Short Sales Give ‘Contingent’ a New Meaning

Background: A new client finds a Contingent property he likes. He wants to know what this might mean to him as a potentially interested buyer. I check the agents’ version of the listing information and discover that it is a short sale. Here is my response.

Contingent is a customary phase in all normal real estate sales transactions — however when the property is a Short Sale, Contingent takes on a whole new meaning. The Contingent phase is the period of time between when an offer is accepted by a seller and when contingencies are removed. Contingencies are terms specified in the offer that requiring buyer approval or specific events which must occur before the contract becomes binding. The purpose of the contingency phase is typically to allow buyers an opportunity to review and investigate all seller disclosures, perform any inspections of their own, and have an appraisal completed. Usually this involves a time period of 17 -30 days — longer periods being more common for country properties where well and septic inspections may be needed or for a property in such condition that more than usual research is required to determine if it is actually desirable. This time period can also be extended during the process to allow a seller to perform some corrective work that was negotiated between the parties following inspections and ends upon buyers’ confirmation of the work being satisfactorily completed.

However, in a short sale situation this contingency period is often prolonged while waiting to find out whether or not the lender will actually allow the seller to complete a sale under the price and terms agreed upon with the buyer. Multiple Listing Services require that the confidential remarks section of the listing inform agents when a property is a short sale and that actual acceptance is subject to lender approval, but beyond this statement it can be anyone’s guess as to the significance of this in regards to any particular property.

Any number of factors that are beyond a seller’s control can contribute to lengthy delays in a short sale process. When there is more than one lender involved, the one in second position may try to hijack the process in an attempt to get some compensation for their cooperation. Loss of paperwork by the lenders’ processors seems to be unbelievably common. And most disconcerting of all –the primary lender may come back to the seller after much lengthy discussion and time consuming shuffling of paperwork with an agreement to allow the sale to proceed but only if the seller agrees to some continuing liability for the difference between the sale price and what is actually owed, which will likely cause the seller to decide to abandon ship and let the property be foreclosed on.
Another hindrance — since buyers are usually not inclined to incur costs for inspections until they are sure of having a deal, buyer’s inspections typically won’t even begin until after the lender and the sellers have agreed to terms — so the buyer often doesn’t even know whether the property is in acceptable condition until far into the process and after finally delving further may ultimately decide to walk away after much time has already elapsed.
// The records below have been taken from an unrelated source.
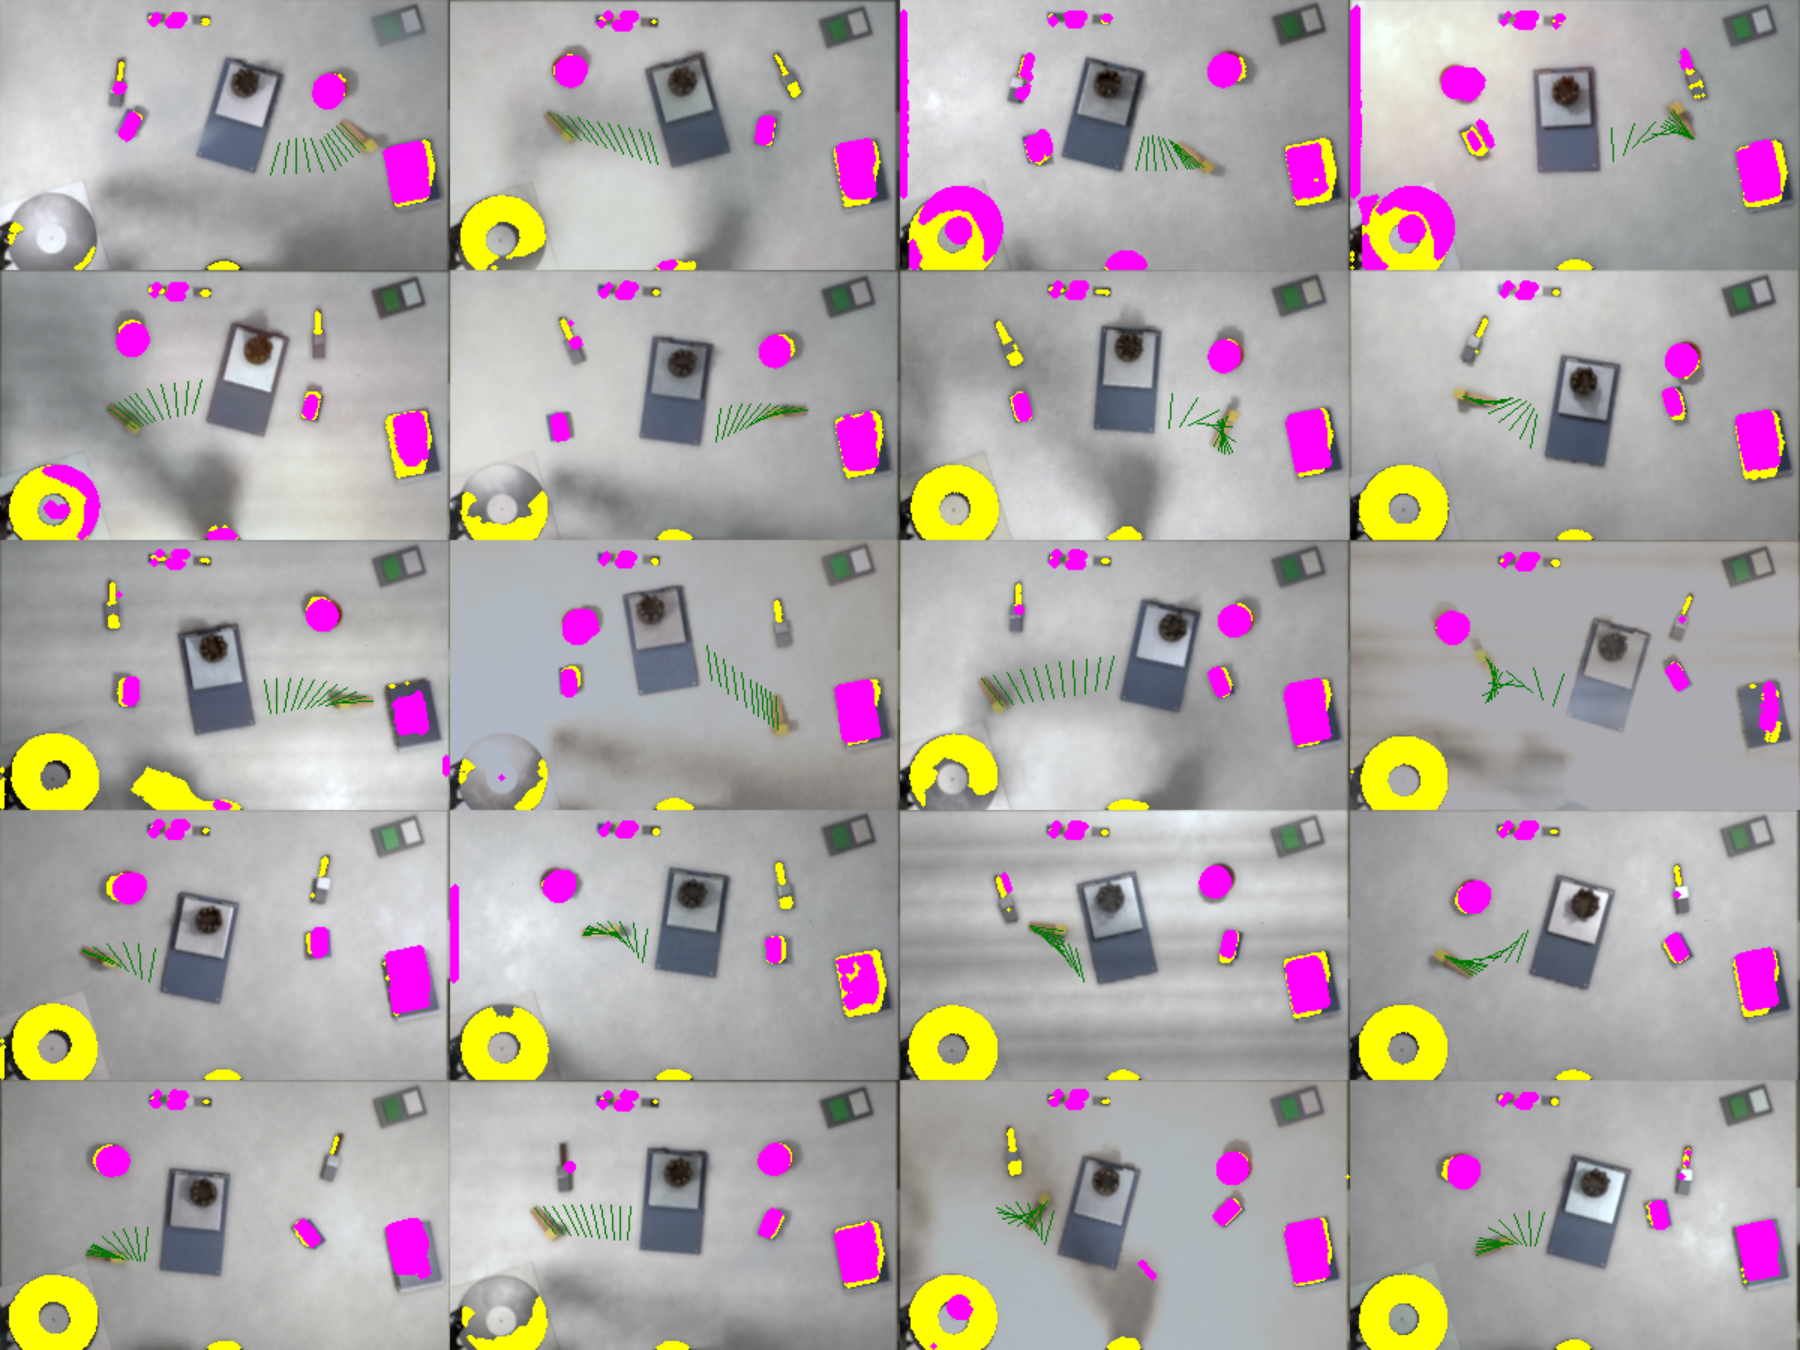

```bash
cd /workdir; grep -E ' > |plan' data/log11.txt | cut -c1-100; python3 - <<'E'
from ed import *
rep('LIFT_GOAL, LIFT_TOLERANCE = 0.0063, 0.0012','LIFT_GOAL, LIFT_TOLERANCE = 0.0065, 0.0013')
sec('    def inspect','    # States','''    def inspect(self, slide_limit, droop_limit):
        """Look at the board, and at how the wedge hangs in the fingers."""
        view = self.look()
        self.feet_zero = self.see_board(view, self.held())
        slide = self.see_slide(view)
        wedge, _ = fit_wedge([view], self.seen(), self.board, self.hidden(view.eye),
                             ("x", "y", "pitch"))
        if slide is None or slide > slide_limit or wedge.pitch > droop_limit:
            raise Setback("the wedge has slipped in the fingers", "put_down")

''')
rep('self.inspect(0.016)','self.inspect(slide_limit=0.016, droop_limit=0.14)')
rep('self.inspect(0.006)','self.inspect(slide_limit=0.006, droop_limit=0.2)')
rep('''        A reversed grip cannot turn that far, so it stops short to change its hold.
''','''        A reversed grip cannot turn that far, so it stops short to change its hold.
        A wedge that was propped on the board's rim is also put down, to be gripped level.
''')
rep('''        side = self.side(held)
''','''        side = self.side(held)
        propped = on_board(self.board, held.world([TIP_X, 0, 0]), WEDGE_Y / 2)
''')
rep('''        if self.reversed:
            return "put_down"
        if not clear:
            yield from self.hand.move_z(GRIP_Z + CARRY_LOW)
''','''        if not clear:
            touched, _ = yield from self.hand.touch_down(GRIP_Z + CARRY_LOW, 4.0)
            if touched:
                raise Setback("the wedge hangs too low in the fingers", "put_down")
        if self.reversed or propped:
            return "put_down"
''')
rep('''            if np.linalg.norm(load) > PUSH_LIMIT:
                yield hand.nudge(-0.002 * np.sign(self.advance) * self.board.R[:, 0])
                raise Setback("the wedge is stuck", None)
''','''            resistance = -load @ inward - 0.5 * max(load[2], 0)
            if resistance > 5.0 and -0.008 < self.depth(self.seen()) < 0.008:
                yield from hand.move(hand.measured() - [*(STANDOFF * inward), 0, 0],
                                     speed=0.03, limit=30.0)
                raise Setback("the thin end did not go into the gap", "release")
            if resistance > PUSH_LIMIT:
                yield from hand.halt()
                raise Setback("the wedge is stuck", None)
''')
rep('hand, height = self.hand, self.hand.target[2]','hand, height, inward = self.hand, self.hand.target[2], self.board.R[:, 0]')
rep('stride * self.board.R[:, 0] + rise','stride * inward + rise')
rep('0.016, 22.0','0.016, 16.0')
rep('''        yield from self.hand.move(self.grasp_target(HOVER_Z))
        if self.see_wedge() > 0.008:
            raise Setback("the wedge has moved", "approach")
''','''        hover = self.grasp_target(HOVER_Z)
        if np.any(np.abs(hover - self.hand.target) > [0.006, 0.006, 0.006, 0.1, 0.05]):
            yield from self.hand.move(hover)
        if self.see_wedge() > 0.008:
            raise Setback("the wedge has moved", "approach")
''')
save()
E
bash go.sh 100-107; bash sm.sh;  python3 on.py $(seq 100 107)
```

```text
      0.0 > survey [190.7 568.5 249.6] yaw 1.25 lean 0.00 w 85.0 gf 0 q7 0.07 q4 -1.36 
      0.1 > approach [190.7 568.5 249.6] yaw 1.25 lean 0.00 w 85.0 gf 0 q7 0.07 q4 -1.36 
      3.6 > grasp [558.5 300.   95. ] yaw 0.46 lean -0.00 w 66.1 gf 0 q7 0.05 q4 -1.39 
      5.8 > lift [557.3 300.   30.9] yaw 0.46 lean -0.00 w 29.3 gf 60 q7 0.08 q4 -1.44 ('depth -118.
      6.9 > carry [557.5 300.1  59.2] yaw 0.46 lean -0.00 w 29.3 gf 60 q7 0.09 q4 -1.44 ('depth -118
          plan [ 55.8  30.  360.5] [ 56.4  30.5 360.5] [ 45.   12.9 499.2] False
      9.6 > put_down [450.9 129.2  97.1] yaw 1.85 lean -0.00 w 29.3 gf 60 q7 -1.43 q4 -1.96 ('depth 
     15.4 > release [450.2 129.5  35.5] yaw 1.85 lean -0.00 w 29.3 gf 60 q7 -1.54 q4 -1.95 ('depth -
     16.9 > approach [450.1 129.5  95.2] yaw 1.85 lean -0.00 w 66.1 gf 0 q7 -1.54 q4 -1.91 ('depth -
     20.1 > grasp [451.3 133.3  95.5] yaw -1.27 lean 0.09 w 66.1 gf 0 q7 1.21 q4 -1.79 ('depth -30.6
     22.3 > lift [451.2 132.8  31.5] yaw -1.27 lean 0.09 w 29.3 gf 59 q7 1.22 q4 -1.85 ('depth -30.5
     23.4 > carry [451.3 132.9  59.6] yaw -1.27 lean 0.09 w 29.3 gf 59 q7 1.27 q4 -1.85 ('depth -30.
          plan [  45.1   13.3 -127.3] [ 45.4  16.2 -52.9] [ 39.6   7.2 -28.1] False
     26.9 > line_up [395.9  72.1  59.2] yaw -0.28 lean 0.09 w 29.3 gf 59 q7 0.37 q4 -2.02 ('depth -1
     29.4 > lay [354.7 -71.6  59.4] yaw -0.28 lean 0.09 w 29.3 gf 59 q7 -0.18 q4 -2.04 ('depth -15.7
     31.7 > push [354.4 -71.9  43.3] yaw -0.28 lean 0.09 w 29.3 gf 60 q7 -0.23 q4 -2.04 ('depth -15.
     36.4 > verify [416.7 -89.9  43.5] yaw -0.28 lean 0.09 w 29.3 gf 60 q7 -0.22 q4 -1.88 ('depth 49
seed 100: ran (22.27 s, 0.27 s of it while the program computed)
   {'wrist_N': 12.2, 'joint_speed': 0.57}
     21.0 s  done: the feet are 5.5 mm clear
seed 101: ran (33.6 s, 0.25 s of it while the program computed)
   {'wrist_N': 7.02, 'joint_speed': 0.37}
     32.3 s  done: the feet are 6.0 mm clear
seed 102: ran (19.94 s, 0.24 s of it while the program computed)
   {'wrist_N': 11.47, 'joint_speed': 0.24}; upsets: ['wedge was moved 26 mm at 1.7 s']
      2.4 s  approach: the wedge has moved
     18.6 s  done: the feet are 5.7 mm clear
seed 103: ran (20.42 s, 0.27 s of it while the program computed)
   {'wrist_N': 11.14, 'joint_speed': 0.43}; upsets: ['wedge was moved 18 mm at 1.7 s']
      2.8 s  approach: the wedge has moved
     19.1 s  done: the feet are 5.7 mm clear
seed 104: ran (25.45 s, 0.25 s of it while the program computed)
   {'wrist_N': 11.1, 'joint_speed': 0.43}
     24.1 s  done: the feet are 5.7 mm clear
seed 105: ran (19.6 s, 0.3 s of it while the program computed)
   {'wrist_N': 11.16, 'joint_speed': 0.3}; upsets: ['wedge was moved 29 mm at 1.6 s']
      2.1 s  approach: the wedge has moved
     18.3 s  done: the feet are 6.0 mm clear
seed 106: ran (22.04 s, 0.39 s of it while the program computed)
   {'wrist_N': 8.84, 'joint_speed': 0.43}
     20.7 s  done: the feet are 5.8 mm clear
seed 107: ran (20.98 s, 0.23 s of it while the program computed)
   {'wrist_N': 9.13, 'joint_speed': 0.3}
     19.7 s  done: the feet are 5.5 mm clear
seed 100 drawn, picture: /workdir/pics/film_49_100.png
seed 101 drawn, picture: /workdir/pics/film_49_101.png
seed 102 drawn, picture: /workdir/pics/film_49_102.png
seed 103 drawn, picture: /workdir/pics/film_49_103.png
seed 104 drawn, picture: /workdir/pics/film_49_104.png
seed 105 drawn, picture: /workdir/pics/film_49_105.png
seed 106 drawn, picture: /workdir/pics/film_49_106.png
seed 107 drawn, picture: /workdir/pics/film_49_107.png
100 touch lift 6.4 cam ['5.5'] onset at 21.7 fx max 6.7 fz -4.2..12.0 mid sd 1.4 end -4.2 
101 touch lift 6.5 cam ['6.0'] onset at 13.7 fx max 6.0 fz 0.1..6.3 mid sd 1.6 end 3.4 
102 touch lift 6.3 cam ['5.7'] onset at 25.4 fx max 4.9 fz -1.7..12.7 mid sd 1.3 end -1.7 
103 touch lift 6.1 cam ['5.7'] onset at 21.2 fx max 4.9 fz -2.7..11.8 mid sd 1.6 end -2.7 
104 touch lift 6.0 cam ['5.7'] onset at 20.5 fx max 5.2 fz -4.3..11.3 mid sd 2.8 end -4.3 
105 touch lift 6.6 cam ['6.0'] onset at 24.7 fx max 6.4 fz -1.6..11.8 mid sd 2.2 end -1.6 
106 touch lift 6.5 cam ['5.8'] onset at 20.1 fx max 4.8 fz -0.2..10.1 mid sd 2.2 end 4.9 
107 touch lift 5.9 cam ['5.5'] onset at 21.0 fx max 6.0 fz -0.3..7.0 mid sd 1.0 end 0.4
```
So, when a short sale property changes to Contingent status this is not necessarily an indication that the offer is likely to proceed to Pending anytime soon.

Not the norm, but a sobering reality — an agent recently reported at the one of the weekly realtor meetings I attend that she’d just closed a challenging short sale — after 534 days!! Bottom line: When considering whether or not to make an offer on a particular short sale property it is very important to look beyond price — identify the lender and learn what their reputation is for efficiency in processing these transactions, to take into account how knowledgeable the listing agent is about the process and to consider how effective he/she will likely be at shepherding the process forward, find out what if any contact has been made with the lender and the history of any negotiations that have already occurred — to get an idea of how likely it is that an accepted offer will close at the price suggested in the listing and how long it might take.